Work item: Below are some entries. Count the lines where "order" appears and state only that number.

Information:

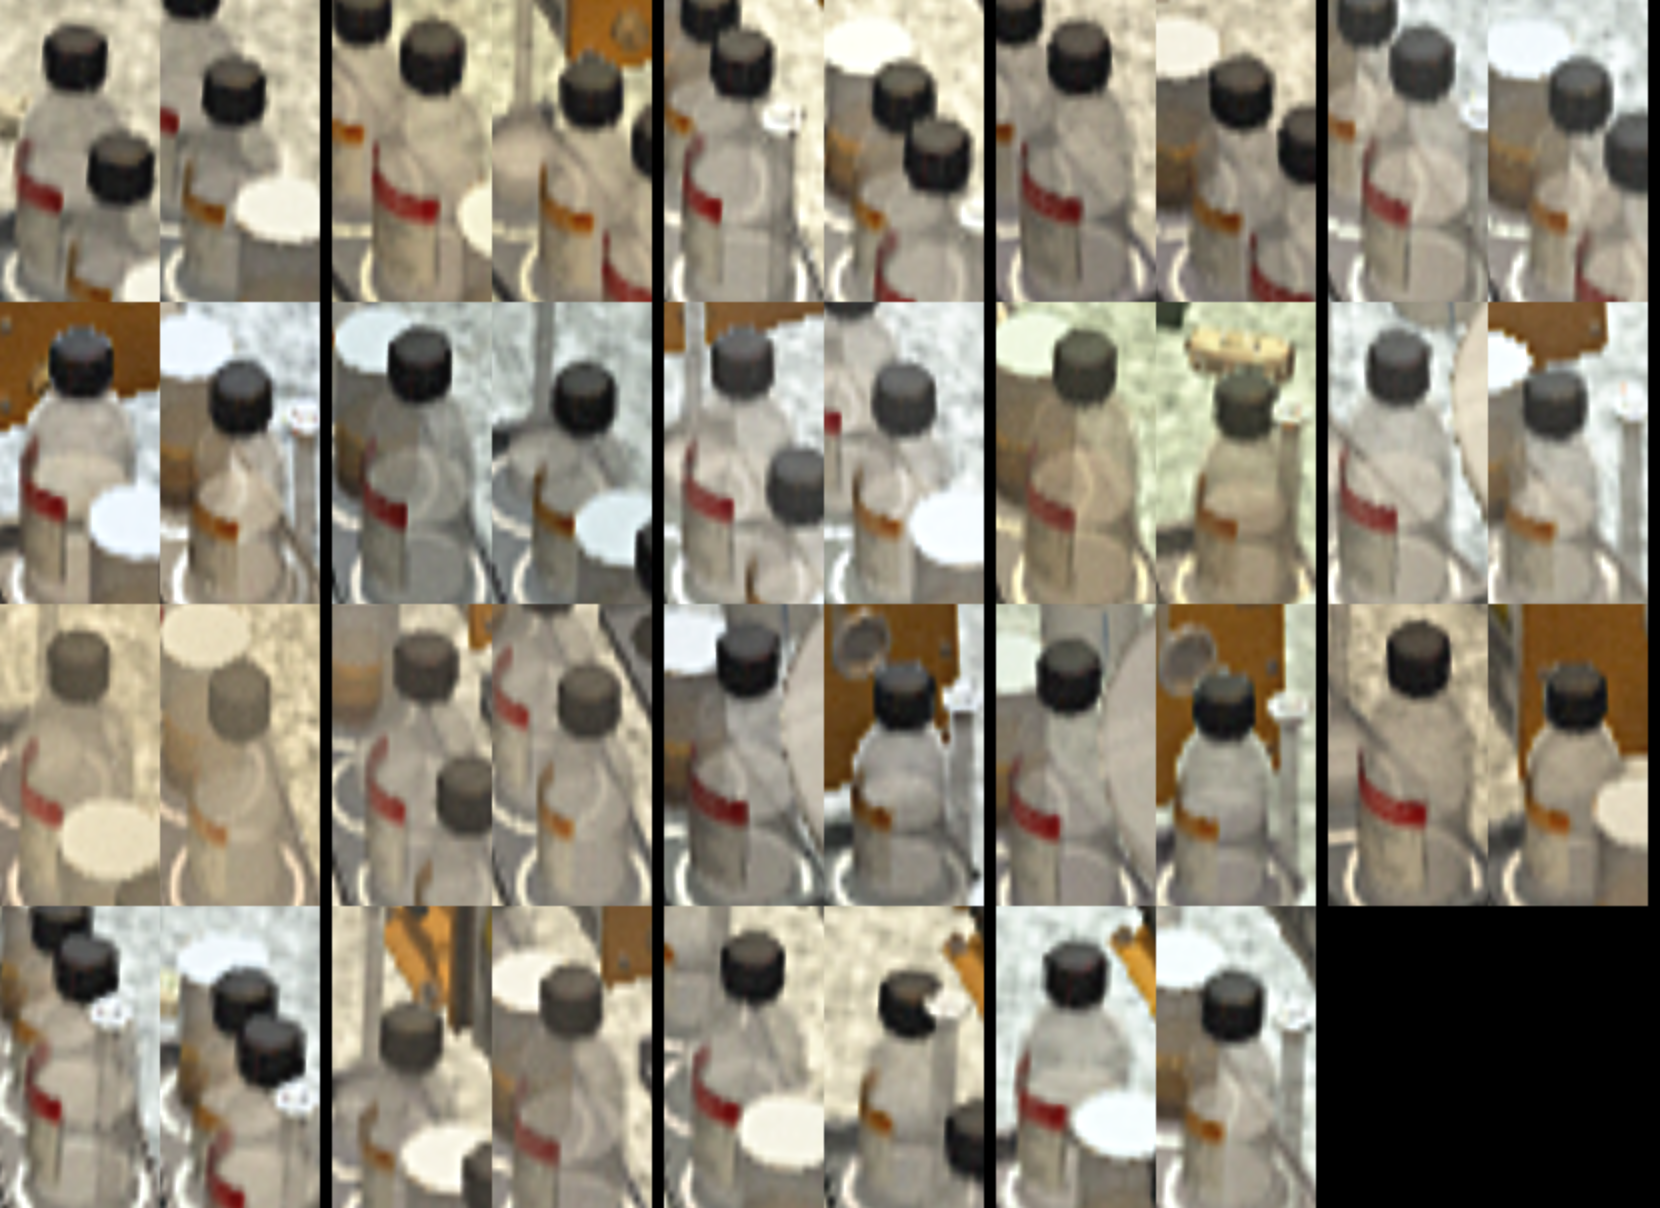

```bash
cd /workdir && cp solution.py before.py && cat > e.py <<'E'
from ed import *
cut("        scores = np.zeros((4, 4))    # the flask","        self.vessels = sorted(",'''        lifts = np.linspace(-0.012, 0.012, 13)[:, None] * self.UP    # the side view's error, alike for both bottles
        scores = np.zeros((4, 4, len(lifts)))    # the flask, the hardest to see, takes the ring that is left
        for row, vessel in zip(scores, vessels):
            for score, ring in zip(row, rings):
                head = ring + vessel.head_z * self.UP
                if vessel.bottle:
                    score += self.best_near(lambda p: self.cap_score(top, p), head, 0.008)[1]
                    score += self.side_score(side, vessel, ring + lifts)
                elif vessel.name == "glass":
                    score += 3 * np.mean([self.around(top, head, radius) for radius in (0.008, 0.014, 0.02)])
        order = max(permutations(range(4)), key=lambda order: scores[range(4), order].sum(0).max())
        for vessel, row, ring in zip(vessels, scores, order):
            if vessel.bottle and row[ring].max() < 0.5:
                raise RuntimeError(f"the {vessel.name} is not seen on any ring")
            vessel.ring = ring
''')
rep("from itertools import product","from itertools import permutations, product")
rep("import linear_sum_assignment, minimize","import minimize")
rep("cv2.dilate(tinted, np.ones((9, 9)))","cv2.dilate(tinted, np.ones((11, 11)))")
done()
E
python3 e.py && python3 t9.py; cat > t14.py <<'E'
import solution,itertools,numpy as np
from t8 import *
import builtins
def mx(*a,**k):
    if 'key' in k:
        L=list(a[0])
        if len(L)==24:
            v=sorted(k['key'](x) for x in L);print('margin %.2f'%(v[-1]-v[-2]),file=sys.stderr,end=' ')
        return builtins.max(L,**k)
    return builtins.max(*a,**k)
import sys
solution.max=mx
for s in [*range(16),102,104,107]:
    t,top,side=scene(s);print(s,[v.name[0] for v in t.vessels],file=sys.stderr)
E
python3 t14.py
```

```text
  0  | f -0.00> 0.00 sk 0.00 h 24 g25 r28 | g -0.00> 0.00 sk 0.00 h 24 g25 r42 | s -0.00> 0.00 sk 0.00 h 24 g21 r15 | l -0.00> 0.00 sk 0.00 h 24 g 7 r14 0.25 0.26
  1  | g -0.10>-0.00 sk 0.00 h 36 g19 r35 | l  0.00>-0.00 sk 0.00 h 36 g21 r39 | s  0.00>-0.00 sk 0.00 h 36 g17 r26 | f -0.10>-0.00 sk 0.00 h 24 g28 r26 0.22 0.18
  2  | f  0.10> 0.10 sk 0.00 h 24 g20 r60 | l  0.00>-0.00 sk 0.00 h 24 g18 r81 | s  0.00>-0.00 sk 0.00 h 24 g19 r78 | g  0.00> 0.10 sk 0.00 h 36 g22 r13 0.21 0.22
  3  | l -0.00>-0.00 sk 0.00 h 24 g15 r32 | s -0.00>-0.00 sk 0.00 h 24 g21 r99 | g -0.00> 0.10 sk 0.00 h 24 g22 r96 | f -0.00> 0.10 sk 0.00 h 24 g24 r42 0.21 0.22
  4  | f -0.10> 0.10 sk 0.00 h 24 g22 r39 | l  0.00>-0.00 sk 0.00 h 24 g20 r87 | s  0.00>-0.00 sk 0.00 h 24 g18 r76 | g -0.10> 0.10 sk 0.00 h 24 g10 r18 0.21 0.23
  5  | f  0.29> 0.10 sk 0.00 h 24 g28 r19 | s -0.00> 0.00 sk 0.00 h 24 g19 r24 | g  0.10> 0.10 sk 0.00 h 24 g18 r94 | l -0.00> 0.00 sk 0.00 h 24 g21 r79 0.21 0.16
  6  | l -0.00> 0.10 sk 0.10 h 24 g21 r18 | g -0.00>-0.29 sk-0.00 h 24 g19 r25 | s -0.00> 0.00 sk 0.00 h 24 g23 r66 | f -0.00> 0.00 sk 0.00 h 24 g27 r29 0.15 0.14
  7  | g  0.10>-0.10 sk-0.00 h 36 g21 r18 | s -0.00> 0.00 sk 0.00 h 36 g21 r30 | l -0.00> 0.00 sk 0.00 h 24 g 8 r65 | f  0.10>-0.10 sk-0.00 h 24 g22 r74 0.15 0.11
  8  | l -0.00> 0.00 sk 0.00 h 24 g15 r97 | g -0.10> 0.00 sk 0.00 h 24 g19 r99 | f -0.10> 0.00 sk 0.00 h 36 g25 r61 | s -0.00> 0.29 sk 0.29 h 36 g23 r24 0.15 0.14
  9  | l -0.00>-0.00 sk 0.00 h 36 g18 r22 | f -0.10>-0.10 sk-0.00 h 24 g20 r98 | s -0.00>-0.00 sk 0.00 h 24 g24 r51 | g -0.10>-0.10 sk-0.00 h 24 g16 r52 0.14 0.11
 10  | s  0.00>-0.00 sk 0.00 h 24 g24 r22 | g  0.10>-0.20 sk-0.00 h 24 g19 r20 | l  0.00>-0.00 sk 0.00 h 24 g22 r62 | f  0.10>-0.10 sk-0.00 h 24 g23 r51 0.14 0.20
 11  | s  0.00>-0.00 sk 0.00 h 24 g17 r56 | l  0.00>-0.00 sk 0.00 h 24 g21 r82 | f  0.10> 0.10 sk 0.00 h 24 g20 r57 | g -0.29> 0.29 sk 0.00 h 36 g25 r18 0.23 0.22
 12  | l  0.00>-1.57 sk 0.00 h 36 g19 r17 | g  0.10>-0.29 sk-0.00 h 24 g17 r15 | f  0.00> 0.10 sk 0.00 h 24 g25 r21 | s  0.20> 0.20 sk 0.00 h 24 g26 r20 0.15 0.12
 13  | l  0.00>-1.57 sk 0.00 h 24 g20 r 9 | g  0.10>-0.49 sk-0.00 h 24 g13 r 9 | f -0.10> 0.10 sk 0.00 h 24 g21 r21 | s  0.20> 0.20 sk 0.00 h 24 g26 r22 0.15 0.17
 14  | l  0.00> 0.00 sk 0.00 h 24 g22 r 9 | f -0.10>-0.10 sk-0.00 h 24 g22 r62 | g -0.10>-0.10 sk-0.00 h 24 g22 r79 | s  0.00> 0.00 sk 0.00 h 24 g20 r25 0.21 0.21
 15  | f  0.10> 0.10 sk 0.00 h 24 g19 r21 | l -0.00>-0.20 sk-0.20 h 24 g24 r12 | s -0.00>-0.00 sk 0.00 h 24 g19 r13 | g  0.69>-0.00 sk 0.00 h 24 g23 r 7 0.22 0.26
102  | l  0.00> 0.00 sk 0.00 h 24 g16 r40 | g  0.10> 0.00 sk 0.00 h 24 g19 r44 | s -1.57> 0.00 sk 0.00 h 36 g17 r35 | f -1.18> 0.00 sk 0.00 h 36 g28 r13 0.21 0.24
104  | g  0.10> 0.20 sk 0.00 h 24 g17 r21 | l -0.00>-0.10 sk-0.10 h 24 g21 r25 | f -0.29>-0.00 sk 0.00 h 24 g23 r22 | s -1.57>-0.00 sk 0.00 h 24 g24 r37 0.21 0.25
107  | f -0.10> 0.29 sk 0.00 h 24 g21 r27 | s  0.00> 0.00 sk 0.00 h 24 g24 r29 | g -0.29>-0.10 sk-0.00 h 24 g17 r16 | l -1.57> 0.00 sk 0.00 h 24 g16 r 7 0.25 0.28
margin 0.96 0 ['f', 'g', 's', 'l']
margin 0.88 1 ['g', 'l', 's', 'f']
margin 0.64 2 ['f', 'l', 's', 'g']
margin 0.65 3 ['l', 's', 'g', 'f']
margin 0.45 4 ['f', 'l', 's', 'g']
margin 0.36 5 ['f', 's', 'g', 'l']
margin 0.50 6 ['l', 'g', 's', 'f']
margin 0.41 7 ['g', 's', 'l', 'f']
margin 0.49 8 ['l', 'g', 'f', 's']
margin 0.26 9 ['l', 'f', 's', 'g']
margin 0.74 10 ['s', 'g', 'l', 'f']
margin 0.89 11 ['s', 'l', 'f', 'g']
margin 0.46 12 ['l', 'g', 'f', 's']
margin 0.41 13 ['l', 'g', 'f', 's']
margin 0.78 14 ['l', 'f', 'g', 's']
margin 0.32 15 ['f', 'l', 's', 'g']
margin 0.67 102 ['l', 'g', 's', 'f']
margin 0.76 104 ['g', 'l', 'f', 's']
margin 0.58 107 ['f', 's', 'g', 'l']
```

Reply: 2